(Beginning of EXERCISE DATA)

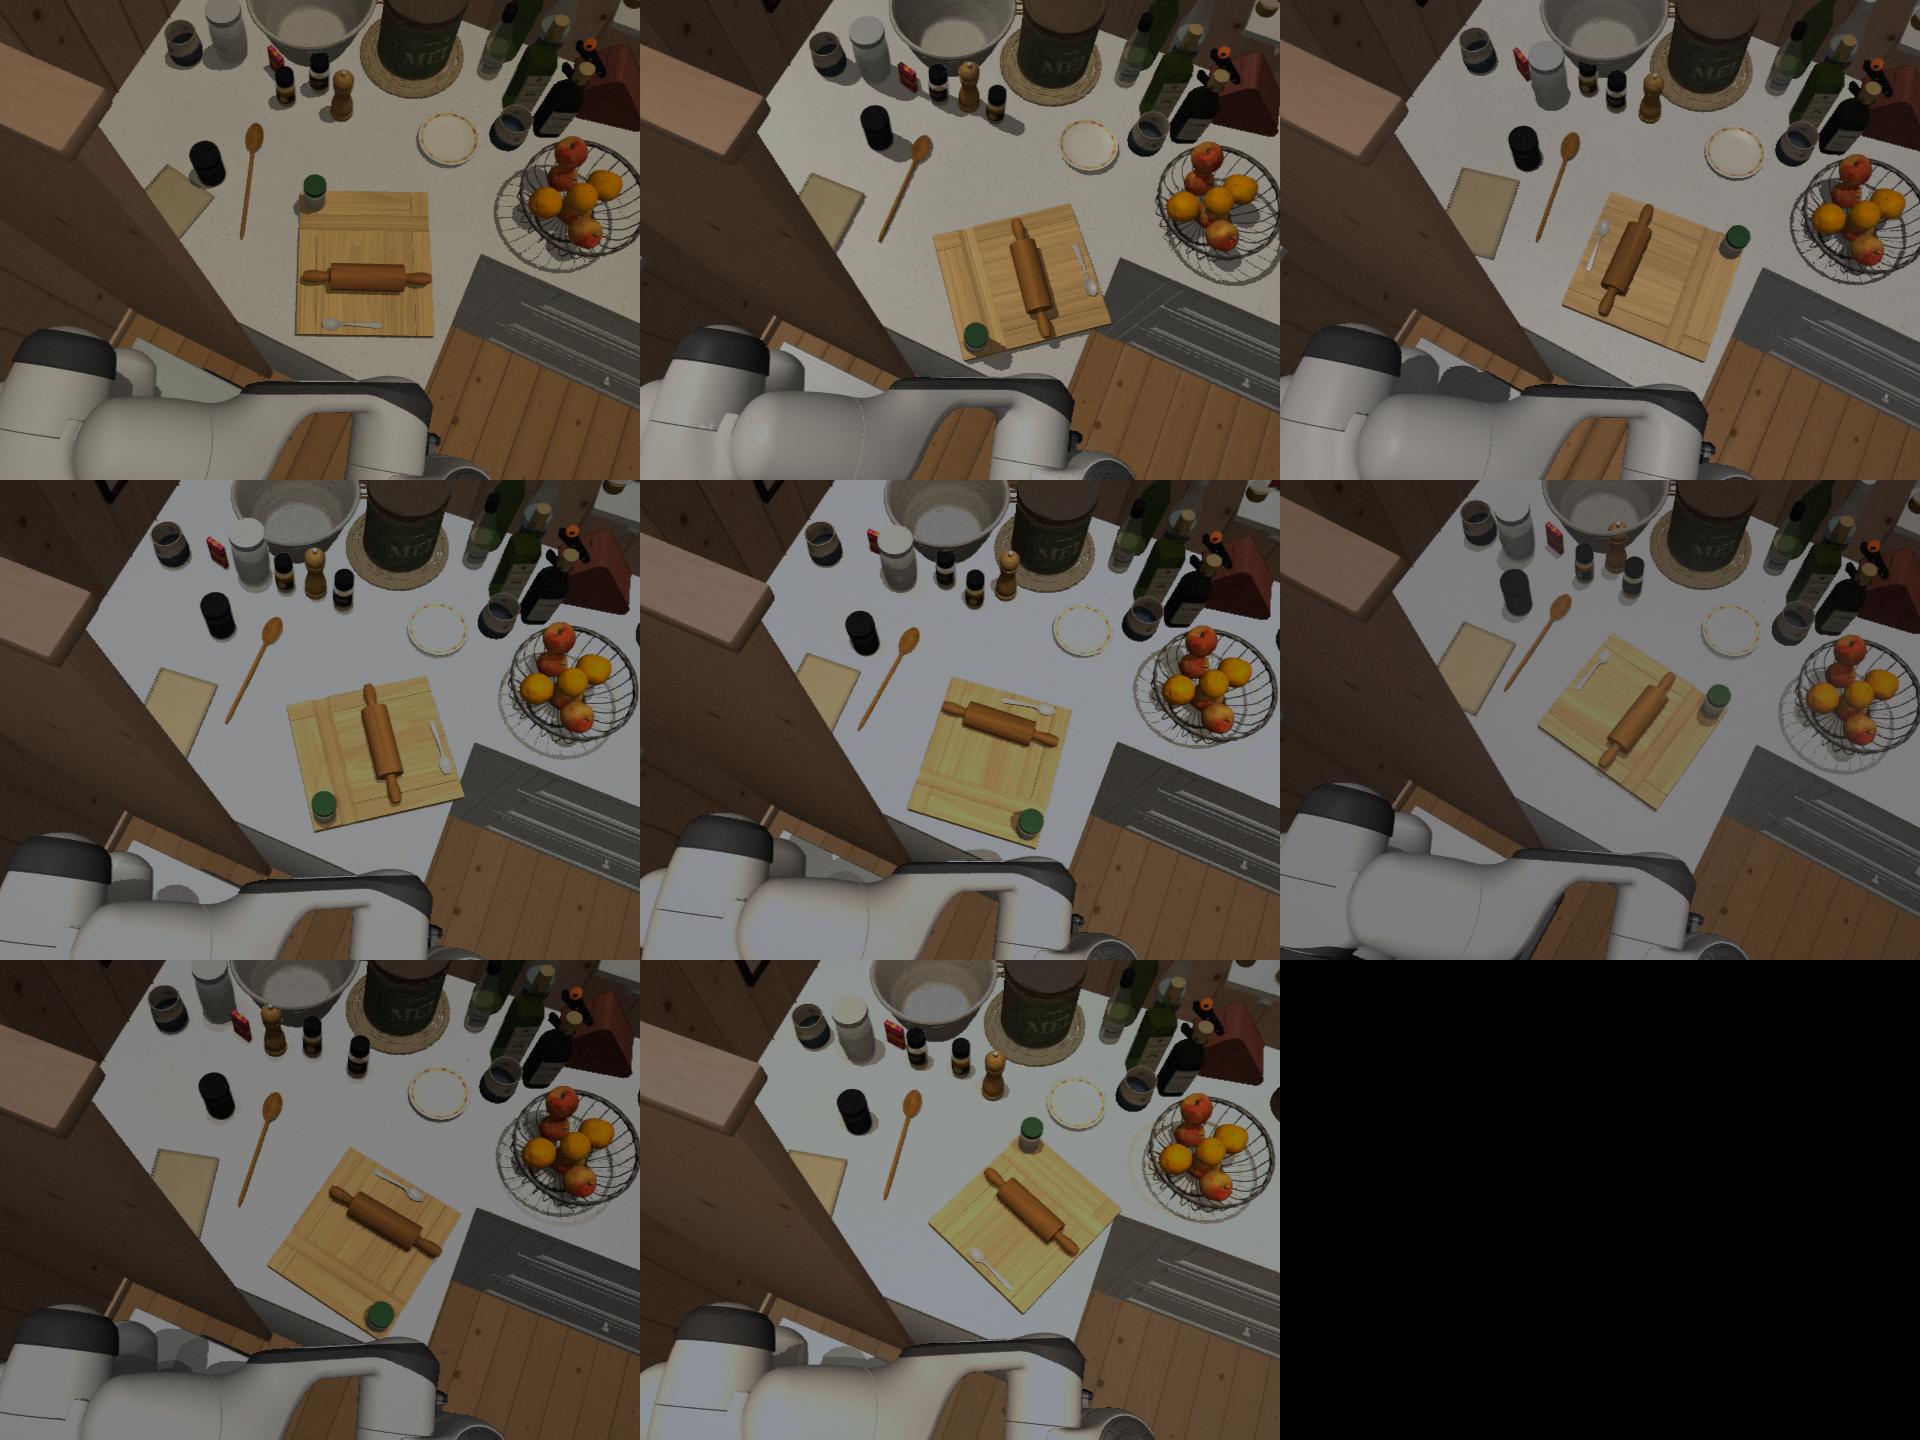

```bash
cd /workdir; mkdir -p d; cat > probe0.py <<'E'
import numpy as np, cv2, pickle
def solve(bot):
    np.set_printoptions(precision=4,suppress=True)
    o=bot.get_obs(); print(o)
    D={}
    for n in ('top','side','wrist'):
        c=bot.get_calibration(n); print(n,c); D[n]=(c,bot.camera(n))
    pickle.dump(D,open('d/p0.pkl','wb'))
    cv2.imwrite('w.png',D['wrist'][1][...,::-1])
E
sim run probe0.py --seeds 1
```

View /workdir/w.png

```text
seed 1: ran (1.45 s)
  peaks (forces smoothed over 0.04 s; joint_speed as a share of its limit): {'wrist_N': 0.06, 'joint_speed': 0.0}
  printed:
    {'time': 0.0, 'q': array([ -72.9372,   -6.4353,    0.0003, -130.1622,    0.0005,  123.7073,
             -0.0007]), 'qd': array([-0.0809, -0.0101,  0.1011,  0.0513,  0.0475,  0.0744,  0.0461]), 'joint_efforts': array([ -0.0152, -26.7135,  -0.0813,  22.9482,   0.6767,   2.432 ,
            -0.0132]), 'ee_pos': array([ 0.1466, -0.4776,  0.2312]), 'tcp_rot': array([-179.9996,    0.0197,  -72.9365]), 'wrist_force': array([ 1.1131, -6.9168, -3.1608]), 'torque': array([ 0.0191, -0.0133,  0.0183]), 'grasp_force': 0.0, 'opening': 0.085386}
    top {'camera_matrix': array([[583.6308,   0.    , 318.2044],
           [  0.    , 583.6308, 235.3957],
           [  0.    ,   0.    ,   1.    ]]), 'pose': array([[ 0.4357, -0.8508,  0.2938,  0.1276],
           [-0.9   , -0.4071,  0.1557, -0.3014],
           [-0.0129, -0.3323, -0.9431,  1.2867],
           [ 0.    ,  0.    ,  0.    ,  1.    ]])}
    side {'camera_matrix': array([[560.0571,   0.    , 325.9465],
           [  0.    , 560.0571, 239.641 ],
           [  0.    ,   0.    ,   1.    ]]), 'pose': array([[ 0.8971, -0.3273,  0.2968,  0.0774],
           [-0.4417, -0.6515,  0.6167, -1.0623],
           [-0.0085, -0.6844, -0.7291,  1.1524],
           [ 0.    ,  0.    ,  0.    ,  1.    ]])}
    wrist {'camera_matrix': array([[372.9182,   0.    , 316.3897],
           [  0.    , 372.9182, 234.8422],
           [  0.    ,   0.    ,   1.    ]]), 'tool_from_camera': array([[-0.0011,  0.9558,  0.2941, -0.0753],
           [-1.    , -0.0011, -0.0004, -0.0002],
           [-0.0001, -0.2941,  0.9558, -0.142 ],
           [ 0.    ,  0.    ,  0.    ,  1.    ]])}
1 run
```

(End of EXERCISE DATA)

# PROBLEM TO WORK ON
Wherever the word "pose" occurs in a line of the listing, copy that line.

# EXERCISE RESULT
           [  0.    ,   0.    ,   1.    ]]), 'pose': array([[ 0.4357, -0.8508,  0.2938,  0.1276],
           [  0.    ,   0.    ,   1.    ]]), 'pose': array([[ 0.8971, -0.3273,  0.2968,  0.0774],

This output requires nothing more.